ID 376

Validating a Numerical Framework for Resolved Simulations of Vaporizing Droplets

 

Abstract:

Standard practice when simulating spray combustion is to represent the spray as a collection of droplets which vaporize and subsequently combust. Empirical models are used to approximate the process of droplet vaporization, however, these models were largely developed for isolated droplets in uniform flow. These models also typically neglect the influence of droplet deformation and internal heat transfer on vaporization. The impact of these assumptions on the accuracy of model predictions still needs to be evaluated. One natural way to study this, is the comparison of data from direct numerical simulations with that of spray models. The current work demonstrates a direct numerical simulation framework for simulating vaporizing liquid-gas flows with a focus towards spray combustion. The framework builds from first principles as the governing equations are developed directly from the principles of conservation of mass, momentum, and energy without the introduction of empirical models.

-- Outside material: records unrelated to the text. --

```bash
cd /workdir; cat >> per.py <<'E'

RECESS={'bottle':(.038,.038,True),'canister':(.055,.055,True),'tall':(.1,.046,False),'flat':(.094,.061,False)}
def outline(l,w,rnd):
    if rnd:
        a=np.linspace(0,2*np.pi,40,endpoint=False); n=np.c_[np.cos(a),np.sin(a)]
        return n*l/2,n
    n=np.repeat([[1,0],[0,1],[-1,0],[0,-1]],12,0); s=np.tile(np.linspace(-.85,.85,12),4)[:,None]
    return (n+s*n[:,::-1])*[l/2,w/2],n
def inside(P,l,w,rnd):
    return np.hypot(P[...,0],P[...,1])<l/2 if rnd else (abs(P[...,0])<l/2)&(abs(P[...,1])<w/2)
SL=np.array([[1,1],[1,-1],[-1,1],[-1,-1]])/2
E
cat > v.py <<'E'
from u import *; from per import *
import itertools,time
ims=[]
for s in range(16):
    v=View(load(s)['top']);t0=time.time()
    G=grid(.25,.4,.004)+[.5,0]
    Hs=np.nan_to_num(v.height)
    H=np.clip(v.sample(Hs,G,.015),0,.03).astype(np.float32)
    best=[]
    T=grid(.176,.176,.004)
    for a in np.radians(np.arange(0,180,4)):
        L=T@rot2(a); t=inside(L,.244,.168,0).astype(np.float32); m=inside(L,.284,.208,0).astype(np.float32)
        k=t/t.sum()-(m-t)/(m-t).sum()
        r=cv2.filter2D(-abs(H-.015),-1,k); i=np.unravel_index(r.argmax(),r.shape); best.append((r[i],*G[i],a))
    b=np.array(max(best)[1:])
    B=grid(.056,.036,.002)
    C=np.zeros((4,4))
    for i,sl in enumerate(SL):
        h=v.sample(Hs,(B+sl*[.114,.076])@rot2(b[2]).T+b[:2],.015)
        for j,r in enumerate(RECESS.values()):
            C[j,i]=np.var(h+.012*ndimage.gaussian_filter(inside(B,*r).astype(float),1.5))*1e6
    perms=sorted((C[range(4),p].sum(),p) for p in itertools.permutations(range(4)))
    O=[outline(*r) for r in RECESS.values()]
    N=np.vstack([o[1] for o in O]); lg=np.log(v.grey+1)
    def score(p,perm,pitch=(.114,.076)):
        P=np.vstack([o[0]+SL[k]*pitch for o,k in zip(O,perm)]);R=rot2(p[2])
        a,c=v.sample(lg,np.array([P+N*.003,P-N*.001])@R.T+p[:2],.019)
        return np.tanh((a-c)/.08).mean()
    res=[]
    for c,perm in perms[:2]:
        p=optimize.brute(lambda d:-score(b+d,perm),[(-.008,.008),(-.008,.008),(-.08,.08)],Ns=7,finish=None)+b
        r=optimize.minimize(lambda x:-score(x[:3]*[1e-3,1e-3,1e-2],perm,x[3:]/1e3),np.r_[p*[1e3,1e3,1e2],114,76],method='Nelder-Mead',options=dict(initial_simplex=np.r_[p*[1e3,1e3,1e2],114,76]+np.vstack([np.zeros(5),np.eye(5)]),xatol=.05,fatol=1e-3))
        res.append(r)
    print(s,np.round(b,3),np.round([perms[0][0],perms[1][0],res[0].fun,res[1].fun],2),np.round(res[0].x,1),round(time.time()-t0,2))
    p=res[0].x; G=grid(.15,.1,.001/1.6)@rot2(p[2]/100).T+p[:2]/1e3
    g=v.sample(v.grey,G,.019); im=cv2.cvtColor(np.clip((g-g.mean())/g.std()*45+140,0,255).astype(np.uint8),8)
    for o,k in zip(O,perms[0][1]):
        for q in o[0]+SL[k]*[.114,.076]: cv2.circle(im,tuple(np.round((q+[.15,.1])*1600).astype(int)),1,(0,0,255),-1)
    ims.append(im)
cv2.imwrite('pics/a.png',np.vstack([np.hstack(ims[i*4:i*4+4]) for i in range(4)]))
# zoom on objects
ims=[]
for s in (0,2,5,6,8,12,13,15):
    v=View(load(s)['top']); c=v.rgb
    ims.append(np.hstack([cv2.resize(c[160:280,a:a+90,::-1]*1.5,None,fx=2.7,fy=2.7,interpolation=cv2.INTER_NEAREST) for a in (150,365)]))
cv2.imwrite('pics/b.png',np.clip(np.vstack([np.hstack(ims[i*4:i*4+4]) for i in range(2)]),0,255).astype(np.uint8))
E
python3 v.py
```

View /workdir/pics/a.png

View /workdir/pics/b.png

A VOF method is used for interface transport, which is coupled with a robust momentum solver for high density ratio flows. Scalar transport is performed using BQUICK for advection and an unconditionally stable monotone scheme for diffusion. Thermodynamic equilibrium at the interface is handled using the Clausius-Clapeyron relation. This initial study focuses on validating the framework against known solutions for single droplet vaporization in simple flows. Numerical simulations in three dimensions are compared to analytical solutions and the accuracy of the framework is verified. Comparisons with experimental correlations for vaporizing droplets in uniform flow indicate a good match between numerical and experimental results.